Reboot test. Every unit-file change demands a real reboot to verify boot-time behavior. `sudo reboot`, wait 90 seconds, SSH back in, `systemctl status piaxe`. Should show `Active: active (running)` within 30-60 seconds of boot completion. If the service comes up clean on `systemctl restart` but fails after `reboot`, you still have a boot-order race - tighten `After=` ordering or add a longer `RestartSec=`.
Build a hardened multi-PiAxe fleet config if you run more than one PiAxe per Pi or operate a fleet. Use systemd template units: `/etc/systemd/system/piaxe@.service` with `WorkingDirectory=/home/pi/piaxe-miner-%i` and `ExecStart=/home/pi/piaxe-venv/bin/python pyminer.py --config config-%i.yaml`. Enable per-instance: `sudo systemctl enable piaxe@1 piaxe@2`. Pair with the udev rules above for stable USB paths. Treat the unit file as version-controlled config - commit to a private git repo alongside config.yaml.
Add a watchdog with sd_notify if you want belt-and-suspenders reliability. Modify pyminer.py (or run a wrapper) to call `systemd.daemon.notify('WATCHDOG=1')` every 30 seconds while hashing. In the unit: `WatchdogSec=120s` and `NotifyAccess=main`. systemd will kill and restart pyminer if it stops sending the heartbeat - catches hung-but-not-crashed states (frozen mainloop, deadlocked thread) that `Restart=on-failure` does not catch because the process is technically still alive.
Capture a logic-analyzer trace if Tier 1-3 confirms the service launches cleanly but no hashrate appears. Connect a USB logic analyzer (Saleae or clone) to GPIO14 (TX) and GPIO15 (RX), sample at 1 MHz, decode as serial 115200 8N1. Confirm Pi sends `55 aa` preamble frames and the BM1366 responds with `aa 55` preamble frames within ~1 ms. Silent RX with valid TX = chip dead, escalate to D-Central. Garbled RX = baud drift / noise, fix at unit level (`Environment` clock pin, mini-UART → PL011 swap, supply rail check).
Escalate to D-Central's open-source / pleb-mining queue when the unit file is provably correct and the chip is the suspect.
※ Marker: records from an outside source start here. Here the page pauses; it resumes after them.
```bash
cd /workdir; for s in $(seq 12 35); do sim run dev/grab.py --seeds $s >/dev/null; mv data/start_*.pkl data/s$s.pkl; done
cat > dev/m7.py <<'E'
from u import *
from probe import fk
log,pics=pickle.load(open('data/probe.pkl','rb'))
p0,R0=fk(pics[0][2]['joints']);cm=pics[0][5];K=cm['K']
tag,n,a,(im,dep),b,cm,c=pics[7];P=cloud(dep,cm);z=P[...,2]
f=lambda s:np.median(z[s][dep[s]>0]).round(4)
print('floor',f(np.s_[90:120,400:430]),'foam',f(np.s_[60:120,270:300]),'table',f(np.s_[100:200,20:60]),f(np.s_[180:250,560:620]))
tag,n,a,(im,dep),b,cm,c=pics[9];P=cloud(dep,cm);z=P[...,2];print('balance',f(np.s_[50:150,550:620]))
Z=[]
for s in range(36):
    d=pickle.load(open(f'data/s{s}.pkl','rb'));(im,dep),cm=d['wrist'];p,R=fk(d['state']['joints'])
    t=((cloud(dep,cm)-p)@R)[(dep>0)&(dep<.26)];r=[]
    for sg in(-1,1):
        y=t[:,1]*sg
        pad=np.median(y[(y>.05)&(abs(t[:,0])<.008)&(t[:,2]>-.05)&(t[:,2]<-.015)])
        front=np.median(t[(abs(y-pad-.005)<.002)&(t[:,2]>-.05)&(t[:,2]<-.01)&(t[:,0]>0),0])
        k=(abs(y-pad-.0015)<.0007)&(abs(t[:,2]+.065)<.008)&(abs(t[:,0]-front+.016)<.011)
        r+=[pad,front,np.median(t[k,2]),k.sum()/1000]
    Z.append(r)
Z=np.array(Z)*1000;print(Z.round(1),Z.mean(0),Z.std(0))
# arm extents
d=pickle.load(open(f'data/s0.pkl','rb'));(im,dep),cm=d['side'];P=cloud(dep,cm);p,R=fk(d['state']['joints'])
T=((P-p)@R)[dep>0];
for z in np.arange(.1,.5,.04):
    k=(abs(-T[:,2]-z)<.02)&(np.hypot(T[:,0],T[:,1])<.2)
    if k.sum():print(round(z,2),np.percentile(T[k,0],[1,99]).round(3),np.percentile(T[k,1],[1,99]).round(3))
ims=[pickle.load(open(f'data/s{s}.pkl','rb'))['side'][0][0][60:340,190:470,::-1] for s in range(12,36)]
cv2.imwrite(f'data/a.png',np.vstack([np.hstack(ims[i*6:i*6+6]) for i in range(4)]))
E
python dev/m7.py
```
Email support with: Pi model, Raspberry Pi OS version (`cat /etc/os-release`), full unit file (`systemctl cat piaxe`), last 200 lines of journal (`journalctl -u piaxe -n 200`), logic-trace screenshot if captured, and timeline of events (last working date, what changed). Half an hour of preparation saves billable bench time.
Ship the PiAxe to D-Central if chip-level rework is needed. Pack in an anti-static bag, double-box with at least 3 cm of foam every side. Include a printed note with: Pi model, OS version, kernel revision, the full unit file, the last 200 lines of journalctl, any electrical events you suspect, and your contact info. Ship to the address on D-Central's ASIC Repair Service page. Turnaround 3-7 business days Canada-wide, 5-10 days US / international. Ask for the pleb-mining queue.
When to Seek Professional Repair
If the steps above do not resolve the issue, or if you are not comfortable performing these repairs yourself, professional service is recommended. Attempting advanced repairs without proper equipment can cause further damage.